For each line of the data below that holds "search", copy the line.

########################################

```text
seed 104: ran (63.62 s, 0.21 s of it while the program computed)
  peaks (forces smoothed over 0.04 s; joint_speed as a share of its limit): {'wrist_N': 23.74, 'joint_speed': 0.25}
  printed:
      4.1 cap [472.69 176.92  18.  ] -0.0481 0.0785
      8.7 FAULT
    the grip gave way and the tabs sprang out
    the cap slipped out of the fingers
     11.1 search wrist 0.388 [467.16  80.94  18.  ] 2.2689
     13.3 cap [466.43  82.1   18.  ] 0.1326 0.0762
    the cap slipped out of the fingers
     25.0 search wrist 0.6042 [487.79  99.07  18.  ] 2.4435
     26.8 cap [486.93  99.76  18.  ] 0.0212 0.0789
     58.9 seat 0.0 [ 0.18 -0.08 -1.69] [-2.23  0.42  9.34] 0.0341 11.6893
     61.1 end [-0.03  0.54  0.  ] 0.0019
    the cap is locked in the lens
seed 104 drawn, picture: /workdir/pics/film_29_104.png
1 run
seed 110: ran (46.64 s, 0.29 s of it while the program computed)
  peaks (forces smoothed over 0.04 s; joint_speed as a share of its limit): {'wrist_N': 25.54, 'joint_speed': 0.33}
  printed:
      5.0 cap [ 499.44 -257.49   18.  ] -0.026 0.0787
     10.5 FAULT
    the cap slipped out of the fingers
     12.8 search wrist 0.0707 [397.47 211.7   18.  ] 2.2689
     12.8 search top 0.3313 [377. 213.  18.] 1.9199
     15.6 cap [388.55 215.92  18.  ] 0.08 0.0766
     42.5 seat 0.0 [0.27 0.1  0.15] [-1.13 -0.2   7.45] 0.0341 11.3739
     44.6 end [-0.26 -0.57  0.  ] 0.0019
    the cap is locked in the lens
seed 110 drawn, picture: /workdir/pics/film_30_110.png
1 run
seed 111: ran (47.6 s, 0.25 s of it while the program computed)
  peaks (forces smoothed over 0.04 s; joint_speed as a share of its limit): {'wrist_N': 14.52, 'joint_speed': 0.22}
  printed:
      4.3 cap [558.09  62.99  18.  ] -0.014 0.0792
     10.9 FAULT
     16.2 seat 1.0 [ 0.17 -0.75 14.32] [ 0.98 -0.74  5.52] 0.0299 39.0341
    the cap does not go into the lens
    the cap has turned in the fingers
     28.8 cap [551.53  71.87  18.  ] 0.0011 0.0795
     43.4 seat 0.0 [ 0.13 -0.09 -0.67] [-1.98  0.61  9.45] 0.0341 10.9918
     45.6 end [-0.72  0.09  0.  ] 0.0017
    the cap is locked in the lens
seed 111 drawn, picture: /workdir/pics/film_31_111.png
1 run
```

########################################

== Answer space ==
     11.1 search wrist 0.388 [467.16  80.94  18.  ] 2.2689
     25.0 search wrist 0.6042 [487.79  99.07  18.  ] 2.4435
     12.8 search wrist 0.0707 [397.47 211.7   18.  ] 2.2689
     12.8 search top 0.3313 [377. 213.  18.] 1.9199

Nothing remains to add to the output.